Linux – How to map existing LDAP users to users in a different LDAP server

authenticationldaplinux

We set up some Linux machines to use our company's LDAP server for authentication. We were then acquired by another company, and they want us to use their LDAP server and retire the old one. But the user names are not the same – the old names are now IDs. "asmith" might now be represented by "AS31328", and "asmith" doesn't appear anywhere in the record.

Is there a way I can configure the machine to allow the existing user names but map them to the correct user IDs in the new LDAP server? New users would have to use their ID instead of the old name, but existing users would still be able to use asmith/password and the mapping "asmith <-> AS31328" would point to the AS31328 user in LDAP.

Alternatively, can I rename the existing accounts so that going forward, you'd have to log in using AS31328 instead of asmith but your existing files and permissions would remain?

Best Answer

You should really rename your accounts to conform to your new company's naming convention (whatever that may be).
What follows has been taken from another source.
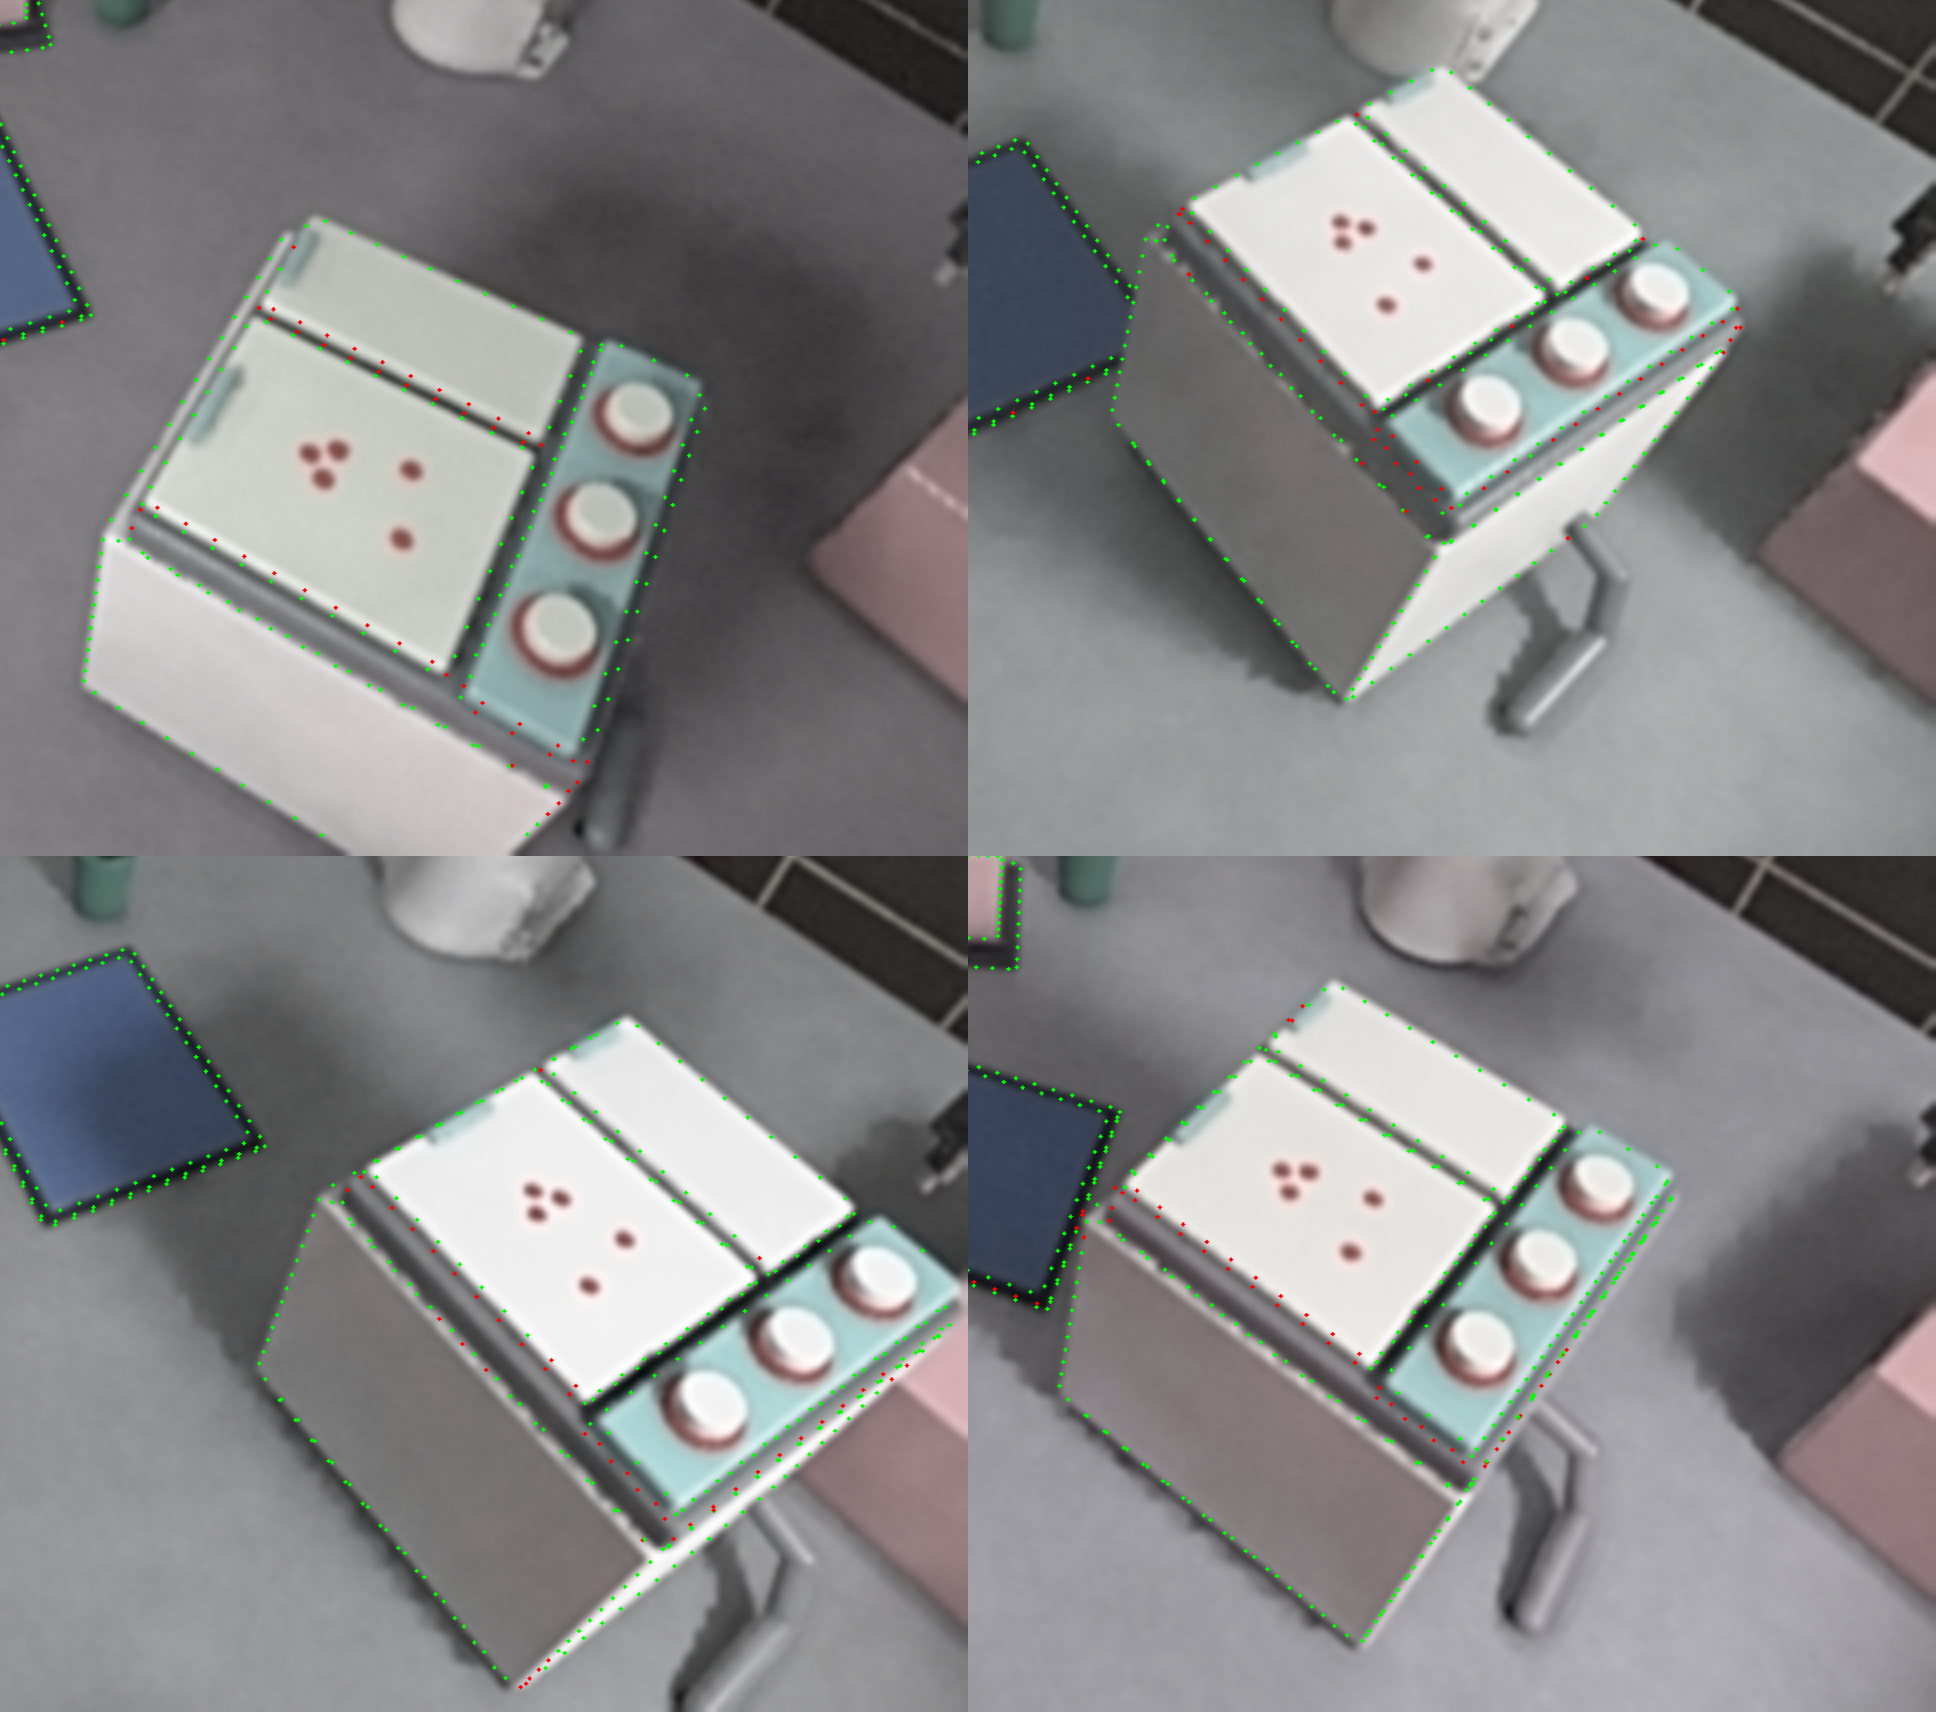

You can rename accounts on unix systems to your heart's content as long as the UID and GID NUMBERS do not change (the name is a convenient label - the numeric ID is what gets used for all internal checks).

Ideally you should migrate to using the new company's LDAP directory, and add the appropriate RFC 2307 attributes to the objects in that directory so your unix systems can authenticate against it.


In terms of migration and renaming, pam_ldap defaults to using the RFC 2307 compliant uid attribute for determining a user's login name.
As long as the UID attribute (and other relevant details like uidNumber and gidNumber match your old system's configuration you can switch to the new LDAP server no noticeable impact.

If the uid attribute is different in the new environment and cannot be changed you can extend your LDAP schema to include some other attribute (like cn) which does match the old login names and configure pam_ldap to use that attribute via the pam_login_attribute configuration directive.

If you go this route it is important that the entire merged company standardize on an attribute and naming scheme to use for Unix accounts. Having a mixed environment where some machines use uid, others use cn, and still others use unixUserName or some other custom attribute will just lead to headaches.